While viewing all of the data at once is interesting, we can dive deeper than that. For instance, let’s examine what teams performed the best when only players of a certain position are taken into account.

Kli7TJR.jpg

It is pretty easy to see how Phoenix ended up with the worst score of the decade, since they were in the bottom two at all three positions. Montreal, on the other hand, was in the top five in each case. Keep in mind that while all picks at all positions have success difference scores that sum to zero, this is not true of individual positions. Across the board, forwards (0.28) did better than the average pick at their position, while defensemen (-0.06) and goalies (-1.33) did worse. Generally, teams get more value out of picking forwards than any other position. Centers proved to be the best of all, with an average score of 1.33. In fact, every single other position – wingers, defensemen, and goalies – all had negative average scores because centers outperformed them by so much. This isn’t just a one round fluke either: centers outperformed the average across positions in every single round.

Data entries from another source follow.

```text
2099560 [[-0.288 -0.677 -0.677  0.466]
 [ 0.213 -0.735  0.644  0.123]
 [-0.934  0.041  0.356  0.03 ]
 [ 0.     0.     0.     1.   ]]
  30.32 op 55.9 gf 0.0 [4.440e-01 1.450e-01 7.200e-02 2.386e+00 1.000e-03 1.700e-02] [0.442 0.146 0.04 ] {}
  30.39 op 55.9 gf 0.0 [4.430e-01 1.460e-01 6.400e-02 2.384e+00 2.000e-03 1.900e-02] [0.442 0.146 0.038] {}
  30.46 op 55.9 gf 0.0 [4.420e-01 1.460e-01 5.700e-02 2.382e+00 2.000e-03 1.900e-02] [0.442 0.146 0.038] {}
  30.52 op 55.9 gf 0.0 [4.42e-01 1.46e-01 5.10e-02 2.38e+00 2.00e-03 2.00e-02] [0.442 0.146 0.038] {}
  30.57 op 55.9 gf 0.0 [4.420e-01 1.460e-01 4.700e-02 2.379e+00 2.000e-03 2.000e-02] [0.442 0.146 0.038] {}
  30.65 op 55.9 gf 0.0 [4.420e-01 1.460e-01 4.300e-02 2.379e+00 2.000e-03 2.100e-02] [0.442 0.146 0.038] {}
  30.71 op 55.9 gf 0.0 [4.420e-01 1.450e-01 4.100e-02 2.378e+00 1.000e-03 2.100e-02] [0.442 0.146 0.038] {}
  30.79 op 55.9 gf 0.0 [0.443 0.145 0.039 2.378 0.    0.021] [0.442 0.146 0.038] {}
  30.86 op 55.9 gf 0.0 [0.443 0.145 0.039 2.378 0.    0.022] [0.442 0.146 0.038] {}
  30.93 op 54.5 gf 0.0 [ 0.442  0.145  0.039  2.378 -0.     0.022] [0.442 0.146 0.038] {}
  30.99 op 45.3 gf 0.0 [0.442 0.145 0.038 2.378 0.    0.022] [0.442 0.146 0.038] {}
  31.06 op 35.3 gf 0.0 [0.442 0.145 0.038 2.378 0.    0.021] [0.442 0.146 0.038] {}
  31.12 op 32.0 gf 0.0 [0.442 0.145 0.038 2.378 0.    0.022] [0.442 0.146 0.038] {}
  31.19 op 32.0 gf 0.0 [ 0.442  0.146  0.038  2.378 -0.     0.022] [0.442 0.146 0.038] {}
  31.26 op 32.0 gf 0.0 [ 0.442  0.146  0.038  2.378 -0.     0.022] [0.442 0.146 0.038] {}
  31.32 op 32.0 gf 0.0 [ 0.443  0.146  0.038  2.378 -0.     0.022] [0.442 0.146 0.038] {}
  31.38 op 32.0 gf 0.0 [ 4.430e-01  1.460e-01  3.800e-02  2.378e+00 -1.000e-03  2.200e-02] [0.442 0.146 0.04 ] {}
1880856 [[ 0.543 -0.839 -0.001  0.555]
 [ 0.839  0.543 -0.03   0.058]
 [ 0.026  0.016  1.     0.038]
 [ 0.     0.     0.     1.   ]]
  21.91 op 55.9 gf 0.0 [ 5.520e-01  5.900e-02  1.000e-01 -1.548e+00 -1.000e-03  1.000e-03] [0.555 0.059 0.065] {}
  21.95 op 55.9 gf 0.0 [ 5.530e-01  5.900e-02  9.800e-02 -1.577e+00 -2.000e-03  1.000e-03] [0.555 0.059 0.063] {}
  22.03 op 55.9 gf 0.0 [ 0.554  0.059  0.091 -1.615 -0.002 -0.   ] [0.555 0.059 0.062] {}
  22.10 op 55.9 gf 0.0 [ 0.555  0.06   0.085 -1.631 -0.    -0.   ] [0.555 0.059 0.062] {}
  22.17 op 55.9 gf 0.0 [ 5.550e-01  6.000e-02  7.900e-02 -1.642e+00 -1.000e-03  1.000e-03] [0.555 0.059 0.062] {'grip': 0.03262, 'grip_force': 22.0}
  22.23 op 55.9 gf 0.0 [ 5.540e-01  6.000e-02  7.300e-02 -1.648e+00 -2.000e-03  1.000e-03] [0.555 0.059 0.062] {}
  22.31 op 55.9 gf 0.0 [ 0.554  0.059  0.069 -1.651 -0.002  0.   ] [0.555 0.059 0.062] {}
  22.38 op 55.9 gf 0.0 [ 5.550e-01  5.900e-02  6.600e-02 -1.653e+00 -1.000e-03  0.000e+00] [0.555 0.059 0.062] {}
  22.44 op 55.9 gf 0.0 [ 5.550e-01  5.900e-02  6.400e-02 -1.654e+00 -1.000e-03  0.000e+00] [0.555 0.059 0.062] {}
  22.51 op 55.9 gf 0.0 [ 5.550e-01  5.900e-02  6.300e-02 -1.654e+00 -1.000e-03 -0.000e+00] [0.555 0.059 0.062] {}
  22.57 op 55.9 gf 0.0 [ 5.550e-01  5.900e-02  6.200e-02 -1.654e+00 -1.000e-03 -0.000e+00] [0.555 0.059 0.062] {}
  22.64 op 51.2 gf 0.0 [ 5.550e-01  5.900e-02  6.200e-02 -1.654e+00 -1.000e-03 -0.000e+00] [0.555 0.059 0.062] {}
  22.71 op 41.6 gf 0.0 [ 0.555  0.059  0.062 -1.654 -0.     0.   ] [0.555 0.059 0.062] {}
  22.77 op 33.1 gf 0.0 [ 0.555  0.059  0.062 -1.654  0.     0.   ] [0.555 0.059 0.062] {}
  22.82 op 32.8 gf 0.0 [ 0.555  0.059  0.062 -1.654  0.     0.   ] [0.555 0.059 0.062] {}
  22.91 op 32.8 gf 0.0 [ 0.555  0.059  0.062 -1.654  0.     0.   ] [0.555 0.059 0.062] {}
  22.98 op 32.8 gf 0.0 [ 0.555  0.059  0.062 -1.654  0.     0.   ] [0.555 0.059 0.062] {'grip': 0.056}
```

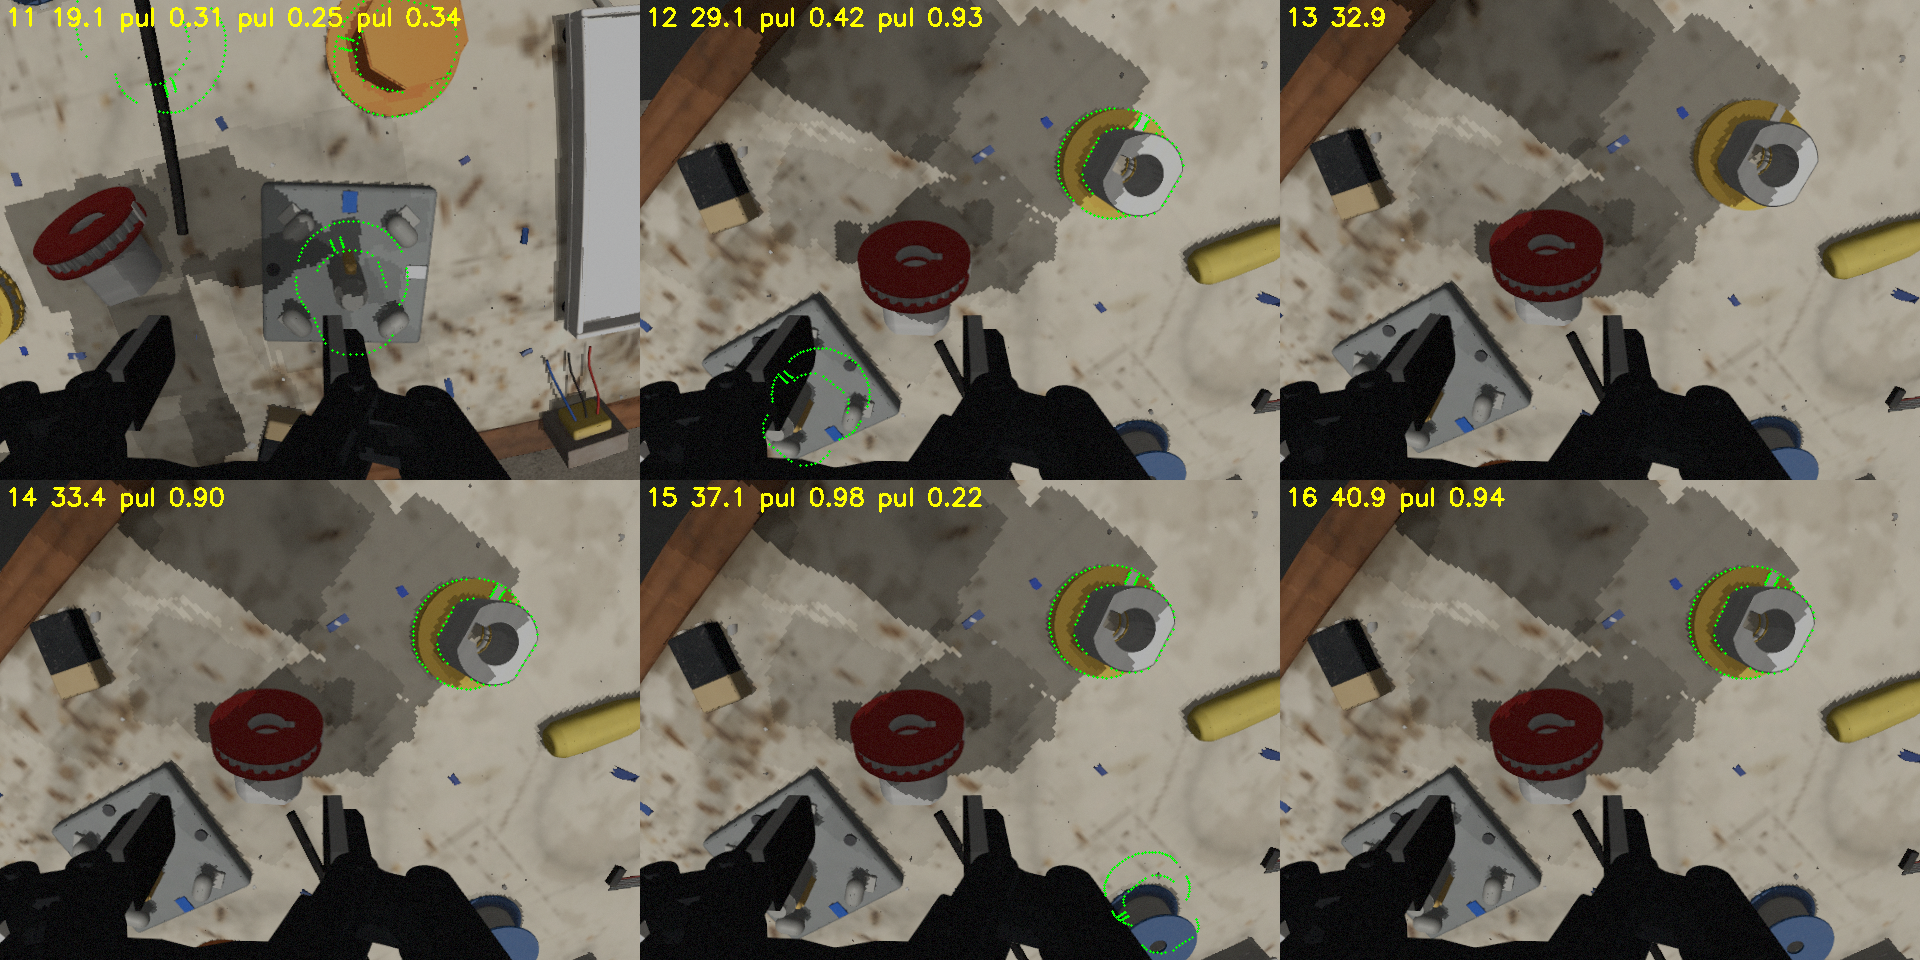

It’s also compelling to see how different teams performed in each individual round. Here are the top and bottom five teams in the first round.

eeP3SsP.jpg

Philadelphia was deadly in the first round in this decade, picking players with positive success difference ratings with eight of their ten picks. Headlining this group is number one center Claude Giroux, who scored a 25.05. The Rangers, however, picked seven negative players with their ten picks, and six of these players were double digit negatives. Hugh Jessiman, the bust of the unbelievable 2003 draft, had the lowest rating, scoring a -24.10.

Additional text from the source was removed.